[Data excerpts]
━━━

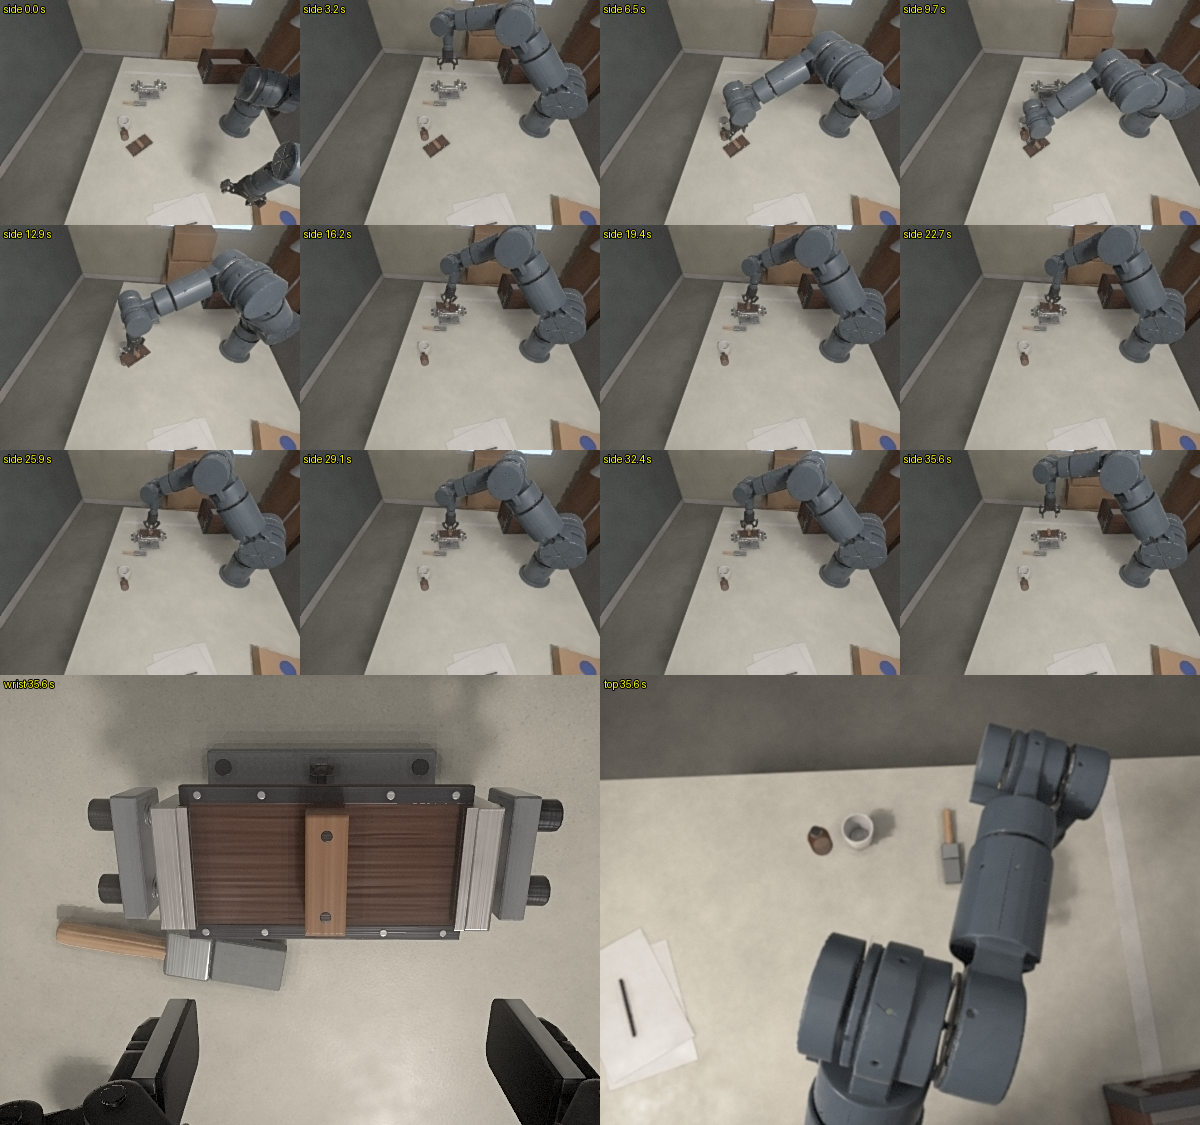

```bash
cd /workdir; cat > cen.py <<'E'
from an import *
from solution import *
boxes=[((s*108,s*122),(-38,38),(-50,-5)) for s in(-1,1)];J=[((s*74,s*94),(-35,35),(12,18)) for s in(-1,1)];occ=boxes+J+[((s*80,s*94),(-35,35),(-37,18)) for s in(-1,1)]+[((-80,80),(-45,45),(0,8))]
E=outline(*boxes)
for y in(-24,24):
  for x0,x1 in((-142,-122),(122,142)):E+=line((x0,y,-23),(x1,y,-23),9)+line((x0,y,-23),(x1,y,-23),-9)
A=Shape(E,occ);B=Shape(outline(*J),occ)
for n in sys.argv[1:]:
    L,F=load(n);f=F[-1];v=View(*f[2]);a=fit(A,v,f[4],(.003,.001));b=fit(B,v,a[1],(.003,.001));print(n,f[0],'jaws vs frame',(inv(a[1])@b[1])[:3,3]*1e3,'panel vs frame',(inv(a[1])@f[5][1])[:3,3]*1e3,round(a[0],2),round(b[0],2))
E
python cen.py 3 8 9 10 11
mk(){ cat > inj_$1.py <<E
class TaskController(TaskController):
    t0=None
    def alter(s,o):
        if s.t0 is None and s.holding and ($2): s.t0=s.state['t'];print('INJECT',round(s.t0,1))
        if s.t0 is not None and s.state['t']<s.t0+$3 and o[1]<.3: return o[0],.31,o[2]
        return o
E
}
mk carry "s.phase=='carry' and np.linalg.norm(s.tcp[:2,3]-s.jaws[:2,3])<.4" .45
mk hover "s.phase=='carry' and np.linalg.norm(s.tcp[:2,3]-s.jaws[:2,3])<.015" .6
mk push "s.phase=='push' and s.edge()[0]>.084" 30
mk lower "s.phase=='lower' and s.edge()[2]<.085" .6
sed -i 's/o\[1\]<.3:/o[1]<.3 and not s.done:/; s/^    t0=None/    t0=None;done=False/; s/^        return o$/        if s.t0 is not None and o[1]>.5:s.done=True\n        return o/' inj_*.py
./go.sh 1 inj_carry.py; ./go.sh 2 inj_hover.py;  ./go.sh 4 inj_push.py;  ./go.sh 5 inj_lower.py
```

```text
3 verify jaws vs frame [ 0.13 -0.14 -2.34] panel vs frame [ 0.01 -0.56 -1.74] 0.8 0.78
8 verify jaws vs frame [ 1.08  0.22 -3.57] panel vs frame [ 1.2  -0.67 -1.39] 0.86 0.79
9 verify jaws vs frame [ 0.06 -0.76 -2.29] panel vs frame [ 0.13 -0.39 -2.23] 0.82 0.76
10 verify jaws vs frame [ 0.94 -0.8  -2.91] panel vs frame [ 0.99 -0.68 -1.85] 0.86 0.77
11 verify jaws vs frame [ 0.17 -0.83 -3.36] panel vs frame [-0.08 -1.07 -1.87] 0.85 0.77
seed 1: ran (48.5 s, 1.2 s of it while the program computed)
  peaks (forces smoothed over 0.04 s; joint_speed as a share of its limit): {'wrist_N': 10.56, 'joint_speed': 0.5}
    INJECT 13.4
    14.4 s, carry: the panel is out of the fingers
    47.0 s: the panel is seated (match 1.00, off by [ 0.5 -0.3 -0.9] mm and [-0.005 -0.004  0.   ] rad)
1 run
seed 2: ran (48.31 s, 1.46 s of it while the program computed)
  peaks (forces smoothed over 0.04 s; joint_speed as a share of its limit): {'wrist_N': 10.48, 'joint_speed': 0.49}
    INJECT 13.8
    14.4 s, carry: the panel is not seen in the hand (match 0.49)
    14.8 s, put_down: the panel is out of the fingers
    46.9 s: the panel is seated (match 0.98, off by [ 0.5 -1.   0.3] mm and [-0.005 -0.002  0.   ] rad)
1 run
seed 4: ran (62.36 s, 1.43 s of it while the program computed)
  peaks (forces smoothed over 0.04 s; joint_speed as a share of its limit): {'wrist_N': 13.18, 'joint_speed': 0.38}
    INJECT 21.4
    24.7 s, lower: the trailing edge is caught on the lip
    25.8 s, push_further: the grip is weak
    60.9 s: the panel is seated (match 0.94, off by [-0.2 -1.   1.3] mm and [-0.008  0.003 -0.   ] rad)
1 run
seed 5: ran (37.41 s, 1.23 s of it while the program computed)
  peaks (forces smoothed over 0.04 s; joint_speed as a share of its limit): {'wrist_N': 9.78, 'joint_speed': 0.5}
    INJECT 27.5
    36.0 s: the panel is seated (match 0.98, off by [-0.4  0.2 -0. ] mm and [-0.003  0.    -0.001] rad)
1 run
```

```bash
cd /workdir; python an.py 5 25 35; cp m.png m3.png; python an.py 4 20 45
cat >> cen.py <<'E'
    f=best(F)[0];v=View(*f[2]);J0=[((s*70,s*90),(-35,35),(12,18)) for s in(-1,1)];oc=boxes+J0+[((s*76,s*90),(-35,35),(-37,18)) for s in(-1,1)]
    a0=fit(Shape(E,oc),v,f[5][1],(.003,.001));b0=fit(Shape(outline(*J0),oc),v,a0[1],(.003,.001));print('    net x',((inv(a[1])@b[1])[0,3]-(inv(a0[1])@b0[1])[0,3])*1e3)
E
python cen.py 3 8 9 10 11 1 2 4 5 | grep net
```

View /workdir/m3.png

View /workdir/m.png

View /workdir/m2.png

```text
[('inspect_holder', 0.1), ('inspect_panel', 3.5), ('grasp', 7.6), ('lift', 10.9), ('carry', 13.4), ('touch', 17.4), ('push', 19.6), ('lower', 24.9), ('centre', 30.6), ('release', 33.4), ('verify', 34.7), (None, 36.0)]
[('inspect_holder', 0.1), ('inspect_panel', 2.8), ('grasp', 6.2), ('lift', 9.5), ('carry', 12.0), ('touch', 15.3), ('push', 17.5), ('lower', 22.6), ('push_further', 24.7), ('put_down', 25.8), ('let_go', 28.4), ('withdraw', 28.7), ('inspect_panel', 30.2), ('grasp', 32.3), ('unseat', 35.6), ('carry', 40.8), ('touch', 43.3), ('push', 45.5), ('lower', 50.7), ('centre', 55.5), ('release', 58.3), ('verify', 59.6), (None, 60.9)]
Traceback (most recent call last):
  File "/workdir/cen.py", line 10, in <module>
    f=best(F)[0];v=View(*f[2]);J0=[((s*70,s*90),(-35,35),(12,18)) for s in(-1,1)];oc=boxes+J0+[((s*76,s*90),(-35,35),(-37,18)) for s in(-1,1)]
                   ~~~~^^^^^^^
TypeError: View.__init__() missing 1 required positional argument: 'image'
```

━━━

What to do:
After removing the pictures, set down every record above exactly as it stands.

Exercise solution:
```bash
cd /workdir; cat > cen.py <<'E'
from an import *
from solution import *
boxes=[((s*108,s*122),(-38,38),(-50,-5)) for s in(-1,1)];J=[((s*74,s*94),(-35,35),(12,18)) for s in(-1,1)];occ=boxes+J+[((s*80,s*94),(-35,35),(-37,18)) for s in(-1,1)]+[((-80,80),(-45,45),(0,8))]
E=outline(*boxes)
for y in(-24,24):
  for x0,x1 in((-142,-122),(122,142)):E+=line((x0,y,-23),(x1,y,-23),9)+line((x0,y,-23),(x1,y,-23),-9)
A=Shape(E,occ);B=Shape(outline(*J),occ)
for n in sys.argv[1:]:
    L,F=load(n);f=F[-1];v=View(*f[2]);a=fit(A,v,f[4],(.003,.001));b=fit(B,v,a[1],(.003,.001));print(n,f[0],'jaws vs frame',(inv(a[1])@b[1])[:3,3]*1e3,'panel vs frame',(inv(a[1])@f[5][1])[:3,3]*1e3,round(a[0],2),round(b[0],2))
E
python cen.py 3 8 9 10 11
mk(){ cat > inj_$1.py <<E
class TaskController(TaskController):
    t0=None
    def alter(s,o):
        if s.t0 is None and s.holding and ($2): s.t0=s.state['t'];print('INJECT',round(s.t0,1))
        if s.t0 is not None and s.state['t']<s.t0+$3 and o[1]<.3: return o[0],.31,o[2]
        return o
E
}
mk carry "s.phase=='carry' and np.linalg.norm(s.tcp[:2,3]-s.jaws[:2,3])<.4" .45
mk hover "s.phase=='carry' and np.linalg.norm(s.tcp[:2,3]-s.jaws[:2,3])<.015" .6
mk push "s.phase=='push' and s.edge()[0]>.084" 30
mk lower "s.phase=='lower' and s.edge()[2]<.085" .6
sed -i 's/o\[1\]<.3:/o[1]<.3 and not s.done:/; s/^    t0=None/    t0=None;done=False/; s/^        return o$/        if s.t0 is not None and o[1]>.5:s.done=True\n        return o/' inj_*.py
./go.sh 1 inj_carry.py; ./go.sh 2 inj_hover.py;  ./go.sh 4 inj_push.py;  ./go.sh 5 inj_lower.py
```

```text
3 verify jaws vs frame [ 0.13 -0.14 -2.34] panel vs frame [ 0.01 -0.56 -1.74] 0.8 0.78
8 verify jaws vs frame [ 1.08  0.22 -3.57] panel vs frame [ 1.2  -0.67 -1.39] 0.86 0.79
9 verify jaws vs frame [ 0.06 -0.76 -2.29] panel vs frame [ 0.13 -0.39 -2.23] 0.82 0.76
10 verify jaws vs frame [ 0.94 -0.8  -2.91] panel vs frame [ 0.99 -0.68 -1.85] 0.86 0.77
11 verify jaws vs frame [ 0.17 -0.83 -3.36] panel vs frame [-0.08 -1.07 -1.87] 0.85 0.77
seed 1: ran (48.5 s, 1.2 s of it while the program computed)
  peaks (forces smoothed over 0.04 s; joint_speed as a share of its limit): {'wrist_N': 10.56, 'joint_speed': 0.5}
    INJECT 13.4
    14.4 s, carry: the panel is out of the fingers
    47.0 s: the panel is seated (match 1.00, off by [ 0.5 -0.3 -0.9] mm and [-0.005 -0.004  0.   ] rad)
1 run
seed 2: ran (48.31 s, 1.46 s of it while the program computed)
  peaks (forces smoothed over 0.04 s; joint_speed as a share of its limit): {'wrist_N': 10.48, 'joint_speed': 0.49}
    INJECT 13.8
    14.4 s, carry: the panel is not seen in the hand (match 0.49)
    14.8 s, put_down: the panel is out of the fingers
    46.9 s: the panel is seated (match 0.98, off by [ 0.5 -1.   0.3] mm and [-0.005 -0.002  0.   ] rad)
1 run
seed 4: ran (62.36 s, 1.43 s of it while the program computed)
  peaks (forces smoothed over 0.04 s; joint_speed as a share of its limit): {'wrist_N': 13.18, 'joint_speed': 0.38}
    INJECT 21.4
    24.7 s, lower: the trailing edge is caught on the lip
    25.8 s, push_further: the grip is weak
    60.9 s: the panel is seated (match 0.94, off by [-0.2 -1.   1.3] mm and [-0.008  0.003 -0.   ] rad)
1 run
seed 5: ran (37.41 s, 1.23 s of it while the program computed)
  peaks (forces smoothed over 0.04 s; joint_speed as a share of its limit): {'wrist_N': 9.78, 'joint_speed': 0.5}
    INJECT 27.5
    36.0 s: the panel is seated (match 0.98, off by [-0.4  0.2 -0. ] mm and [-0.003  0.    -0.001] rad)
1 run
```

```bash
cd /workdir; python an.py 5 25 35; cp m.png m3.png; python an.py 4 20 45
cat >> cen.py <<'E'
    f=best(F)[0];v=View(*f[2]);J0=[((s*70,s*90),(-35,35),(12,18)) for s in(-1,1)];oc=boxes+J0+[((s*76,s*90),(-35,35),(-37,18)) for s in(-1,1)]
    a0=fit(Shape(E,oc),v,f[5][1],(.003,.001));b0=fit(Shape(outline(*J0),oc),v,a0[1],(.003,.001));print('    net x',((inv(a[1])@b[1])[0,3]-(inv(a0[1])@b0[1])[0,3])*1e3)
E
python cen.py 3 8 9 10 11 1 2 4 5 | grep net
```

View /workdir/m3.png

View /workdir/m.png

View /workdir/m2.png

```text
[('inspect_holder', 0.1), ('inspect_panel', 3.5), ('grasp', 7.6), ('lift', 10.9), ('carry', 13.4), ('touch', 17.4), ('push', 19.6), ('lower', 24.9), ('centre', 30.6), ('release', 33.4), ('verify', 34.7), (None, 36.0)]
[('inspect_holder', 0.1), ('inspect_panel', 2.8), ('grasp', 6.2), ('lift', 9.5), ('carry', 12.0), ('touch', 15.3), ('push', 17.5), ('lower', 22.6), ('push_further', 24.7), ('put_down', 25.8), ('let_go', 28.4), ('withdraw', 28.7), ('inspect_panel', 30.2), ('grasp', 32.3), ('unseat', 35.6), ('carry', 40.8), ('touch', 43.3), ('push', 45.5), ('lower', 50.7), ('centre', 55.5), ('release', 58.3), ('verify', 59.6), (None, 60.9)]
Traceback (most recent call last):
  File "/workdir/cen.py", line 10, in <module>
    f=best(F)[0];v=View(*f[2]);J0=[((s*70,s*90),(-35,35),(12,18)) for s in(-1,1)];oc=boxes+J0+[((s*76,s*90),(-35,35),(-37,18)) for s in(-1,1)]
                   ~~~~^^^^^^^
TypeError: View.__init__() missing 1 required positional argument: 'image'
```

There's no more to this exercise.